Hepimizde, hayallerimizi gerçekleştirecek o potansiyel ve ışık var aslında. Önemli olan, kendimizin ve sahip olduğumuz değerlerin farkında olabilmek. Farkında olup, ‘olmaz’ dediğimiz kalıpları kırarsak, herşey bambaşka olacak… Yağmurlu bir gündü. Vapurda pencere kenarına oturmuş, elimde çayım, denize baktığımı sanıyorum ama, öyle derin düşüncelere dalmışım ki, aslında bakar kör durumundayım. Yaşam denilen yumağın içinden yol bulmaya çalışıyorum. O anda, bir martının çığlığı beni düşüncelerimden kopardı. Baktım martıya o an… Fütursuzca gökyüzünde bembeyaz kanatlarını çırpmasını gıpta ettim. Ne şanslısın! Hayatta tek derdin gününü kurtarmak; bizim gibi geçim derdin yok, iş aramıyorsun, yabancı dil sorunun yok. İnsanoğlundan, iş ararken, bir yabancı dil değil ikincisini de istiyorlar, o yetmedi, bir de tecrübe… Ama yaşının da genç olması şart! O yetmedi, bir de sınavlar… İşe girmek için sınav, yürümek için sınav, hava almak için sınav. Her yanımız sınav… Ah martı mı olsaydım, diye düşünüyorum. Kafka’nın ‘’başkalaşması’’ gibi bir sabah martıya dönüşüvermek. Onun gibi hür olmak ve enginlere özgürce kanat çırpabilmek. Hâlbuki uçabilmek, şişko kedi Zorbas’ın dediği gibi yalnızca cesareti olanların işi, diye düşündüm. Bu da bana annemin anlattığı Şahin ve Kral adlı hikâyeyi anımsattı:
“Uzak ülkelerin birinde şahinlere düşkün bir kral yaşarmış. Bir gün krala hediye iki yavru şahin getirmişler. Kral, onların sağlıklı büyüyüp uçmalarını sağlamak için, elinden geleni yapmış. Büyüdükleri zaman sabırsızlıkla beklediği an gelmiş ama gelin görün ki, bir şahin, bahçenin semalarında uçarken öbür şahin, dalından hareket bile etmiyormuş. Kral bunu görmekten hasta olmuş, ülkenin tüm doktorlarına haber salmış. Ama şahin bir türlü uçmuyormuş. Bunun üzerine kral vezirine derhal emir verip, tebaasına bir ferman yollatmış. Şahinini kim uçurursa, onu hemen mükâfatlandıracakmış. Bunu duyan herkes akın akın saraya gelmiş ama şahinde bir hareket yokmuş. Bir gün, zavallı bir çoban saraya gelmiş ve şahinin yanına gitmiş. Aradan saniyeler geçmesine rağmen kral, bahçenin semalarında şahinin uçtuğunu görmüş. Sevincinden ne yapacağını şaşırmış ve hemen çobanı yanına çağırmış ve ödülünü verip bu işin sırrını sormuş. Utangaç çobanın yüzü kızarıp, şöyle demiş:
-Kralım sadece üstüne tünediği dalı kestim, o zaman şahin uçmayı bildiğinin farkına vardı. ”

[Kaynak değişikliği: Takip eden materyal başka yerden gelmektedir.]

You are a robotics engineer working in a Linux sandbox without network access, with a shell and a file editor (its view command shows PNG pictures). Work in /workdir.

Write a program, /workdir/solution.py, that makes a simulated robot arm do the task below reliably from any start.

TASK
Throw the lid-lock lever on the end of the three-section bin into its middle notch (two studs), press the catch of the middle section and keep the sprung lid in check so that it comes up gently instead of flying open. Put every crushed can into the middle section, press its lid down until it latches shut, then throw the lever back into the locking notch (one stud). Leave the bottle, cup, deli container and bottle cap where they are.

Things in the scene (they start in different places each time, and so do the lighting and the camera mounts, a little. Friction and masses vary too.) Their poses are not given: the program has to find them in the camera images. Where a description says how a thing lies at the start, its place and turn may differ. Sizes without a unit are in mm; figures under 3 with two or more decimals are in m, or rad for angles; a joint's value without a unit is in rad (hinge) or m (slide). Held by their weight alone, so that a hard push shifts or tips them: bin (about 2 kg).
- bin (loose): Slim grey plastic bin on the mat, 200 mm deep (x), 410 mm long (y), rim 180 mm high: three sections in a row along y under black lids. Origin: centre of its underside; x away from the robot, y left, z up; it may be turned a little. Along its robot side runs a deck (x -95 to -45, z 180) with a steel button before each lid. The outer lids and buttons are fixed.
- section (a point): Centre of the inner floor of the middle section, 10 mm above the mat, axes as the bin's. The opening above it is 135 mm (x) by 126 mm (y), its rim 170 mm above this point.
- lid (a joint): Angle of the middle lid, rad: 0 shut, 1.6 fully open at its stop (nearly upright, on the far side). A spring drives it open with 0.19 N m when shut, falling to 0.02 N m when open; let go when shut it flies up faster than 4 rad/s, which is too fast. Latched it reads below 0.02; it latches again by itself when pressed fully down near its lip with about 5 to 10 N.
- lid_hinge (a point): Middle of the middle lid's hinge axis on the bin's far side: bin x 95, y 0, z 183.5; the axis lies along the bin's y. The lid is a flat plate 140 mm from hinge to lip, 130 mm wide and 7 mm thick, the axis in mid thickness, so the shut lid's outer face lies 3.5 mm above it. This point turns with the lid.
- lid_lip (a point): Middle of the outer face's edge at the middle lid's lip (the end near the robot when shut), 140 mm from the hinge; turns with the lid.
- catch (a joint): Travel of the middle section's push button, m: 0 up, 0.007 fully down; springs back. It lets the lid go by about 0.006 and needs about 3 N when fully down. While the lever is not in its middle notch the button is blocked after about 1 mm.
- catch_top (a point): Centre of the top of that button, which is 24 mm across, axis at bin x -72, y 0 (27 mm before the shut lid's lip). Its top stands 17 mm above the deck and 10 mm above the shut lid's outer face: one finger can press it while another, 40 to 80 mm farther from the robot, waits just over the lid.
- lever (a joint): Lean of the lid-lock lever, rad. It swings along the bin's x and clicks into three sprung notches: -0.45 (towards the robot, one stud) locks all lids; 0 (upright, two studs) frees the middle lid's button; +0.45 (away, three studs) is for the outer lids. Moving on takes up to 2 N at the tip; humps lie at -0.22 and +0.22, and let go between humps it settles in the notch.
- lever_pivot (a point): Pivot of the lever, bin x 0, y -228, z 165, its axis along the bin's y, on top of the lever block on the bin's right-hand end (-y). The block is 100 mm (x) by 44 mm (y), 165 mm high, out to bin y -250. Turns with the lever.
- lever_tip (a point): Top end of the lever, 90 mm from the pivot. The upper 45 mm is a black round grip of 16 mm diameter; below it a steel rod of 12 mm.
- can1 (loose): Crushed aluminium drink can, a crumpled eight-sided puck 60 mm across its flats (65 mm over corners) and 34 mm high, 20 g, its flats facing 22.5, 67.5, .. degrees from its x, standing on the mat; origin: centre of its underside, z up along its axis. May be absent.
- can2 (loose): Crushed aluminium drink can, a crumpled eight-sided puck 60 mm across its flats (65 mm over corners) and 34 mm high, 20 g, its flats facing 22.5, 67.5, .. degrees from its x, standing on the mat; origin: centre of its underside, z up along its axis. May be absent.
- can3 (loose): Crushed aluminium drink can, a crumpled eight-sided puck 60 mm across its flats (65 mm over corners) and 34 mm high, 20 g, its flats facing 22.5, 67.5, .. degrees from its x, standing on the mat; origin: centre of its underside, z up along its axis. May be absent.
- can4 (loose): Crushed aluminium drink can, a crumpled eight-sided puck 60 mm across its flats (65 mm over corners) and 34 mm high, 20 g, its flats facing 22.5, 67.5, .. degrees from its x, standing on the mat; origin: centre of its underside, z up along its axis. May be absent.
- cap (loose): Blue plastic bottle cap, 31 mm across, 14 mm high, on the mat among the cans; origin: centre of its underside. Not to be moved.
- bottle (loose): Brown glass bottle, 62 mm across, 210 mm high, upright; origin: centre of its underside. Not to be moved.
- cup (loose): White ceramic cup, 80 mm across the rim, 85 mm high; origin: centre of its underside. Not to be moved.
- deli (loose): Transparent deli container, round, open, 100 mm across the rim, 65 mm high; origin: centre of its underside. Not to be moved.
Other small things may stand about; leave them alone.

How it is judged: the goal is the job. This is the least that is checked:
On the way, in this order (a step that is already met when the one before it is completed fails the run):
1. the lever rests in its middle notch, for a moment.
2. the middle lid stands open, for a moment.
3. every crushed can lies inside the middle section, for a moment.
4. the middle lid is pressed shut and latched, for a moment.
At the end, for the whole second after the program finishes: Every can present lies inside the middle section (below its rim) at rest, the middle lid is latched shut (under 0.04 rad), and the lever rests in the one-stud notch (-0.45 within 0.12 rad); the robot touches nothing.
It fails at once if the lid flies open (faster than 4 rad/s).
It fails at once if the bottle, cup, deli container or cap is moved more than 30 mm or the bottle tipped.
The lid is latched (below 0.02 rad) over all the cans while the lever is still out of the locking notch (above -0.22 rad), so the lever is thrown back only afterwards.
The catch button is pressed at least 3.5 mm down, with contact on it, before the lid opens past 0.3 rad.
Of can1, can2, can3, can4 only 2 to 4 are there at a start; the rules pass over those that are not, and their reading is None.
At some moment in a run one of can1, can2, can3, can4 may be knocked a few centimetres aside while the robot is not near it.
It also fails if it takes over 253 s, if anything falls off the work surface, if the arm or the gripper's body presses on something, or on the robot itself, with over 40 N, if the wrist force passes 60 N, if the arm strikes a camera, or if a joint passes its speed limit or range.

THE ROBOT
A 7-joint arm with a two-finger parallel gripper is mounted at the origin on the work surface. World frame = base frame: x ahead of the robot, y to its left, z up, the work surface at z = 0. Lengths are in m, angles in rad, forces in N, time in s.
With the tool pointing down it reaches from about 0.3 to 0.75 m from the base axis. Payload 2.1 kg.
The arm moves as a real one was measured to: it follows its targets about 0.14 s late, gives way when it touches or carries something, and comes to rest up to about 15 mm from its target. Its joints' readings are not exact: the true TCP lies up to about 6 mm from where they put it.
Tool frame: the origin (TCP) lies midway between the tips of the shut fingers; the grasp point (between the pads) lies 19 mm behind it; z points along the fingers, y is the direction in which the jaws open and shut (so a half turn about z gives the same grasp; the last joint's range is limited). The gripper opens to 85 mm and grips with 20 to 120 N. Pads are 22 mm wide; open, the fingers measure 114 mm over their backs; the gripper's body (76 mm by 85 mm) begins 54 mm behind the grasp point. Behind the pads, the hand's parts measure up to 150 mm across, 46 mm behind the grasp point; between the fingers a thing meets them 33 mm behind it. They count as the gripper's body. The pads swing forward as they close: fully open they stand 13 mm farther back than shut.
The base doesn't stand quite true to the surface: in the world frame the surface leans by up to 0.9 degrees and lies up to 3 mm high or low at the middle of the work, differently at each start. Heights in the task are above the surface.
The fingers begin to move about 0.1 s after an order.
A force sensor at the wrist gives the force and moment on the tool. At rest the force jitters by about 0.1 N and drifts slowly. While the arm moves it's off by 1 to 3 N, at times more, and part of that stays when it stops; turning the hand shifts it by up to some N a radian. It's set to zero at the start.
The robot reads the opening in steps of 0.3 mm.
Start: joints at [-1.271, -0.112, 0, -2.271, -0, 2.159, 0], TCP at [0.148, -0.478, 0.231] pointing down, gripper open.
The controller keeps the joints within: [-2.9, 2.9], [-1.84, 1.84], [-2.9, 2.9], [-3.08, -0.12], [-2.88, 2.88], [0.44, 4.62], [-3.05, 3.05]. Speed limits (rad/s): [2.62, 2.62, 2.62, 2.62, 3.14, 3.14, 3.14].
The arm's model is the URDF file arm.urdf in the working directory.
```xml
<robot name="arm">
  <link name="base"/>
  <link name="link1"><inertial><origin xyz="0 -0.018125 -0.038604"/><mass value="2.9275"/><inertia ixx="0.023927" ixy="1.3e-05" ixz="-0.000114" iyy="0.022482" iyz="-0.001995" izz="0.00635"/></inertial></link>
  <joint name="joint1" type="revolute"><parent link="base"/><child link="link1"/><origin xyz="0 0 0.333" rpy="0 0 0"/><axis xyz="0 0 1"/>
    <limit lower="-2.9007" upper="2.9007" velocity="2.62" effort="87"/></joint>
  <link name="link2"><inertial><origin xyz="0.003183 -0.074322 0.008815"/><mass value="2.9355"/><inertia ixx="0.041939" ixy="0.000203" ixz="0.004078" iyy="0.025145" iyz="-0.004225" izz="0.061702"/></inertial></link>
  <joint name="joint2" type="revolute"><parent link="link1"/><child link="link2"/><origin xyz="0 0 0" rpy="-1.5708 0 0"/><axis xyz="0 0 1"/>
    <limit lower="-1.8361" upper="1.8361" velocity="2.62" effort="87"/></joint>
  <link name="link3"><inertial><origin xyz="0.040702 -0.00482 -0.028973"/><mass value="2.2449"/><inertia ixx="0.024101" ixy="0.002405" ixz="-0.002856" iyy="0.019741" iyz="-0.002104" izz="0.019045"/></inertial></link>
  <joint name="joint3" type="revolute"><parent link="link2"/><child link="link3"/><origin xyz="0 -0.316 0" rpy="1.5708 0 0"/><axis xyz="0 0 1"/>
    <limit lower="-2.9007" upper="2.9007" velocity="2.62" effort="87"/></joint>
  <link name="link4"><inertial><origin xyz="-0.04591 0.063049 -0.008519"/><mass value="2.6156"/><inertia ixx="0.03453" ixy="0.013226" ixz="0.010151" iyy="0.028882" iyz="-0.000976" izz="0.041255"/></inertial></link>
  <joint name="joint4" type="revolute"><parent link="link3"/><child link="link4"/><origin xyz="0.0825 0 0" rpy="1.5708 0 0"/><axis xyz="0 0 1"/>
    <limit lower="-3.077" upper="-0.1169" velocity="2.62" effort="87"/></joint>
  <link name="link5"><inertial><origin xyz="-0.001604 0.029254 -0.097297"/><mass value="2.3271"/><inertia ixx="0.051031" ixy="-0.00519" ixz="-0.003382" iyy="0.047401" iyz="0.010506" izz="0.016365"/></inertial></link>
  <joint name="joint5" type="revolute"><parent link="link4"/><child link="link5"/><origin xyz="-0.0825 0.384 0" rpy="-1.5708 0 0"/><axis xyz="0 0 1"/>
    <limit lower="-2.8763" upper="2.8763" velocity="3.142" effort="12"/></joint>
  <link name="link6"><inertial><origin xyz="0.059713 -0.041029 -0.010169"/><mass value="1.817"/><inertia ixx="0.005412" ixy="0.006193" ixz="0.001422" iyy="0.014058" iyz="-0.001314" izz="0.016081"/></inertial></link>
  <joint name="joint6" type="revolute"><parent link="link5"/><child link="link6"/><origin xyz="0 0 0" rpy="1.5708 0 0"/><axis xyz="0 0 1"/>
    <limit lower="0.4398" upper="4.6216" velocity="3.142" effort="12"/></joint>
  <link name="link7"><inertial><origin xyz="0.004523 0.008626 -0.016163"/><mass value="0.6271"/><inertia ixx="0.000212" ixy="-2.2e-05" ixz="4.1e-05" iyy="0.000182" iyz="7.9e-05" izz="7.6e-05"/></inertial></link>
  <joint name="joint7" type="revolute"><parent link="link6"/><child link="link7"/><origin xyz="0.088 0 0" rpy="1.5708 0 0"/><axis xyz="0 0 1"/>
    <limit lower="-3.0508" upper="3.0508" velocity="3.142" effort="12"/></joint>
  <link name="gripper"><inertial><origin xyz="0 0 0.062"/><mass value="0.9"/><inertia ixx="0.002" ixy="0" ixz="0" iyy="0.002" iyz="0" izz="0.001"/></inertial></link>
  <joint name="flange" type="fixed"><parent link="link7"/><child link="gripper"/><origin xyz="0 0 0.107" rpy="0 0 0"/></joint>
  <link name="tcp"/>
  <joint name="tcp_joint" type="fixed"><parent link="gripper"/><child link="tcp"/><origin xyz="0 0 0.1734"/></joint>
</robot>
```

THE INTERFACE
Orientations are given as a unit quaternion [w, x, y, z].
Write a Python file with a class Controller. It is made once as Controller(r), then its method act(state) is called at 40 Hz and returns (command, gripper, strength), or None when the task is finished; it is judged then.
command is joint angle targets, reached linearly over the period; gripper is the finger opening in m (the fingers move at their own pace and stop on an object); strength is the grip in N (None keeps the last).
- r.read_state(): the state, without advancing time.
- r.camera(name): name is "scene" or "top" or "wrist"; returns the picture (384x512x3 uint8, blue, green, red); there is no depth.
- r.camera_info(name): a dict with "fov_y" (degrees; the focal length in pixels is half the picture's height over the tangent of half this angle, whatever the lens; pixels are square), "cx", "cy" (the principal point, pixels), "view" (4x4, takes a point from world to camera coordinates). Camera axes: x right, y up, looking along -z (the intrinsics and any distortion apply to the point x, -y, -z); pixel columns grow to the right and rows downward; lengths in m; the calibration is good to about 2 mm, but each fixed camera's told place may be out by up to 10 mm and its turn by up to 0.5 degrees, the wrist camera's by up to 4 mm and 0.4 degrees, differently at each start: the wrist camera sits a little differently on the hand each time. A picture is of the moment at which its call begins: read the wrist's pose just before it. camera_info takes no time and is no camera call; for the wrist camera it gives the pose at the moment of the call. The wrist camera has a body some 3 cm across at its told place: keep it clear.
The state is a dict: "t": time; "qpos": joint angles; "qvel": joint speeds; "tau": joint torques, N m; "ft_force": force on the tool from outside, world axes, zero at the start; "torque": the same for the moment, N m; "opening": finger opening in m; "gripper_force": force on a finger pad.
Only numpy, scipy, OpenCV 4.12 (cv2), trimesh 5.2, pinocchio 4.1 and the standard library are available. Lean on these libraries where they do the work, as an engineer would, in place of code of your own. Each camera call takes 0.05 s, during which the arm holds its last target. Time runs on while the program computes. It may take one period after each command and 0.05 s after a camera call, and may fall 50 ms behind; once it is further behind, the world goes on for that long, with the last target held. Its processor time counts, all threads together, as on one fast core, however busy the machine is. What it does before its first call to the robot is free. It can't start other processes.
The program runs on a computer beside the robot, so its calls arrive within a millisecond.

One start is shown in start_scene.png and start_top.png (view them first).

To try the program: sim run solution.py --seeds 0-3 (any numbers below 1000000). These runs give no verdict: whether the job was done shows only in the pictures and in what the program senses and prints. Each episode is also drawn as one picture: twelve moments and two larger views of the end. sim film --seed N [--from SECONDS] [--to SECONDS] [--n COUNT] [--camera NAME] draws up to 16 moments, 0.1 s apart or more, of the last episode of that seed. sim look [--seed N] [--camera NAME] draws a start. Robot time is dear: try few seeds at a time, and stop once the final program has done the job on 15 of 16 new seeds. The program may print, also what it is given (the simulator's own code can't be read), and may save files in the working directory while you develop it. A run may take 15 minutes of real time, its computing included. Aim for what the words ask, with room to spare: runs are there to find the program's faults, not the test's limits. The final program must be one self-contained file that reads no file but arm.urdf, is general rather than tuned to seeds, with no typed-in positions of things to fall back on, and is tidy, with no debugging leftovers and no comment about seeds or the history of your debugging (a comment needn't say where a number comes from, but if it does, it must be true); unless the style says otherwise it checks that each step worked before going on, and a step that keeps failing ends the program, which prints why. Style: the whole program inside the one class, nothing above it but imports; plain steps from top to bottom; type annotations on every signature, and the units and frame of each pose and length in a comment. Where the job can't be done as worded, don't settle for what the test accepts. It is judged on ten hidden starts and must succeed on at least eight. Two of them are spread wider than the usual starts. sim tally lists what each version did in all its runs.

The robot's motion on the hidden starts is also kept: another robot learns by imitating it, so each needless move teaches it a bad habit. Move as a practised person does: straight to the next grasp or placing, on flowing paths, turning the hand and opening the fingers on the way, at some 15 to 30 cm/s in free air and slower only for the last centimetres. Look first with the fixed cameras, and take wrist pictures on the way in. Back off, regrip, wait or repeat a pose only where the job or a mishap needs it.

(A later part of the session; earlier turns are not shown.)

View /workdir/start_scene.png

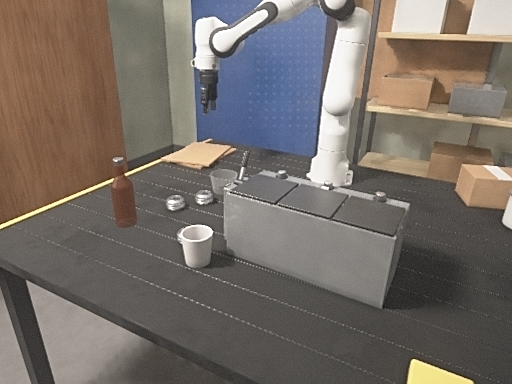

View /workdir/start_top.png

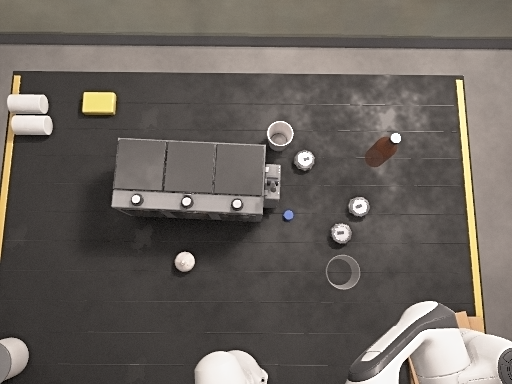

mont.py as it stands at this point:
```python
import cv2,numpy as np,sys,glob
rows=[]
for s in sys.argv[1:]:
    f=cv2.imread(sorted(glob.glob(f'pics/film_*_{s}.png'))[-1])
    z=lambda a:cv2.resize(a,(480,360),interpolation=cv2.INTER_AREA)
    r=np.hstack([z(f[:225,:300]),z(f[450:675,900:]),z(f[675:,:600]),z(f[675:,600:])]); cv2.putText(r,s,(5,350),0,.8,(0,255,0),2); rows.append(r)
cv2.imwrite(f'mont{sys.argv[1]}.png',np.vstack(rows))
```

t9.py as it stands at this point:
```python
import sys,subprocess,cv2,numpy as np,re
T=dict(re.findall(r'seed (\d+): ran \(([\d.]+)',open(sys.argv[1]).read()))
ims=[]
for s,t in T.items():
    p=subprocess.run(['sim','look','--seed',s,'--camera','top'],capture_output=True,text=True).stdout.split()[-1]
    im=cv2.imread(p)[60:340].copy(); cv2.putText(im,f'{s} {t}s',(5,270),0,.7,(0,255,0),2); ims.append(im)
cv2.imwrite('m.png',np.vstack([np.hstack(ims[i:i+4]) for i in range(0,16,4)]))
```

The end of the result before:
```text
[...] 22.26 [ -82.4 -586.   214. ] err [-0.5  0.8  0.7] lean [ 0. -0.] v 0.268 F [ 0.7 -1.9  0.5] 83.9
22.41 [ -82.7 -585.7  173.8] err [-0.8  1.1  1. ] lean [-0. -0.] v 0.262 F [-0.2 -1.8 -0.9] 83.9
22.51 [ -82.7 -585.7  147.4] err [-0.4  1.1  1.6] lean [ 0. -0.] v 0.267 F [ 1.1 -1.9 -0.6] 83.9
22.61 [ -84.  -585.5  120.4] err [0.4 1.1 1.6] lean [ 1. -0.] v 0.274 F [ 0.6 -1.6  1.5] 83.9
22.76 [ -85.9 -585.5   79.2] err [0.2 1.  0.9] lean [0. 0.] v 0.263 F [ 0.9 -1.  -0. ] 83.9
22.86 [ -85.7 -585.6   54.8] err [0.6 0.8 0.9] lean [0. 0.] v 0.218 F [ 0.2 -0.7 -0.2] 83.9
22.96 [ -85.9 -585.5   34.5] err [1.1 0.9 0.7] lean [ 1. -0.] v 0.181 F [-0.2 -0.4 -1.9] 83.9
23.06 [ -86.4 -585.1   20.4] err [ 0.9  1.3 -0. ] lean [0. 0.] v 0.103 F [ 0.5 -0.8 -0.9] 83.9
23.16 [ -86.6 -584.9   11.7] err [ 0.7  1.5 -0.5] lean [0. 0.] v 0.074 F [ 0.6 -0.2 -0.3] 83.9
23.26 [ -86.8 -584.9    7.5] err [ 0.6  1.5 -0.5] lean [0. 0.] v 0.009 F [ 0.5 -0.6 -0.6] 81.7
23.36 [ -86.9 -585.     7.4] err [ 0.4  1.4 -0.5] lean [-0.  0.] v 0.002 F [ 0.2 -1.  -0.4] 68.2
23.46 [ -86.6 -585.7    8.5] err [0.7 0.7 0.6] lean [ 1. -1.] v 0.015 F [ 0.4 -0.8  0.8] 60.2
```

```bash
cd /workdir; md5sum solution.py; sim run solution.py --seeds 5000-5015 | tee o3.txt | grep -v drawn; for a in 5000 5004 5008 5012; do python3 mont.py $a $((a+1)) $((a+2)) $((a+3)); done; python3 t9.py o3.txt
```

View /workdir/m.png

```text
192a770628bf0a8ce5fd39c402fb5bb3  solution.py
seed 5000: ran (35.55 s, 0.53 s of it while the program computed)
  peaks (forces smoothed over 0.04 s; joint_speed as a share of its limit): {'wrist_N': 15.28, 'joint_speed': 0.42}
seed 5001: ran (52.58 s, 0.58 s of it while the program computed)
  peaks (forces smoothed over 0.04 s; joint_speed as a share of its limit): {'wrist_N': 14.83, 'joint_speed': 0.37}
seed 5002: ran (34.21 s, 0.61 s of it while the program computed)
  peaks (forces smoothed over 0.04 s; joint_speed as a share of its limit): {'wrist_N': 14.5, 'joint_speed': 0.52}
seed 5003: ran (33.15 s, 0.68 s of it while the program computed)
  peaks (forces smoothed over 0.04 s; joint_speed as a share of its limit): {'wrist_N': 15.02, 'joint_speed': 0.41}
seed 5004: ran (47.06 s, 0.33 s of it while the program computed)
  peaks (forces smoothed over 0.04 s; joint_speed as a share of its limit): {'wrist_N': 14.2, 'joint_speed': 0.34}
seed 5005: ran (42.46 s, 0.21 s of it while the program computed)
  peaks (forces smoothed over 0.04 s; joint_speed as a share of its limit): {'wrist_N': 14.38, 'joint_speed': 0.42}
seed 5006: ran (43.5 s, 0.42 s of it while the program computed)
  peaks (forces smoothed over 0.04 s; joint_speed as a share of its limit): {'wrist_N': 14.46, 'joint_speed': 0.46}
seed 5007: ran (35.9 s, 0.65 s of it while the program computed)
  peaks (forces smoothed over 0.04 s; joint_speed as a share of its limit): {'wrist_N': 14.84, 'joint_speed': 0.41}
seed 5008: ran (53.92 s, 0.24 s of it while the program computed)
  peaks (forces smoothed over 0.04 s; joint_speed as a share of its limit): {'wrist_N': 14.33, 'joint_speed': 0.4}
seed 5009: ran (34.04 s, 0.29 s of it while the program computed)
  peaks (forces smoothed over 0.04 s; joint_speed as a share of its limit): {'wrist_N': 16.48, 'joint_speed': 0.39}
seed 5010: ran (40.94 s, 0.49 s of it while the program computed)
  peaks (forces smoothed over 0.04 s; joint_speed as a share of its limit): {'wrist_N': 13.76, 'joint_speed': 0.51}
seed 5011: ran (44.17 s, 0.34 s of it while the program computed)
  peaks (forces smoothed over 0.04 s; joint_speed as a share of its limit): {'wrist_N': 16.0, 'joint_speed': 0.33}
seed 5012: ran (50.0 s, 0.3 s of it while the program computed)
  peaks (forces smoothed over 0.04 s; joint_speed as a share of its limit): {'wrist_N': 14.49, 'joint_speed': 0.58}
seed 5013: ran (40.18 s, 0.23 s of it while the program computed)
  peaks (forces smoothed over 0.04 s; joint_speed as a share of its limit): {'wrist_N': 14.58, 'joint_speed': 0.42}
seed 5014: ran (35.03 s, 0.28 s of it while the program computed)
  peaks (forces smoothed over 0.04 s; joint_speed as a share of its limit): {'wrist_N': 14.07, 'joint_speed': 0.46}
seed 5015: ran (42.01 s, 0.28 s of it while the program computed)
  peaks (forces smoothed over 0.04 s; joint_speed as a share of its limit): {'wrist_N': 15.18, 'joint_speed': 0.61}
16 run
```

Her insanın ayağında uçmasını engelleyen görünmez bir dal vardır. Belli bir çevre içinde yaşadığımız için, bu yerin vazgeçilmez olduğuna inanmışız veya inandırılmışızdır. Gözlerimize at gözlüğü taktığımızdan (ya da taktırıldığından) sadece bellediğimiz şeyleri yapıyoruz. Tabii bu da kolayımıza geliyor. Neden diye sorulduğunda ise, alışkanlık deyip geçip gidiyoruz. Sürekli olarak kendi değerlerimiz, korkularımız ve kısır döngülerimizle yaşadığımızdan bu durum, farkına varmadan bizi esir alıyor ve dışına çıkmak istediğimiz zaman ise “aman boş ver” , “böyle gelmiş böyle gidecek” demek kolayımıza geliyor. Alışkanlığın dışına çıkmak zordur. Hayallerimiz var ama risk almak istemiyoruz, ailelerimiz gibi yaşamaya devam ediyoruz. Başarısızlık ve “âlem ne der” denilen korku girdabından bir türlü kurtulamıyoruz. Bir gün bu zinciri kırmak lazım, diyoruz ama hep lafta kalıyoruz değil mi? Kıranlara ise imrenerek bakıyoruz, onların ne kadar zorluk atlattıklarını düşünmeden.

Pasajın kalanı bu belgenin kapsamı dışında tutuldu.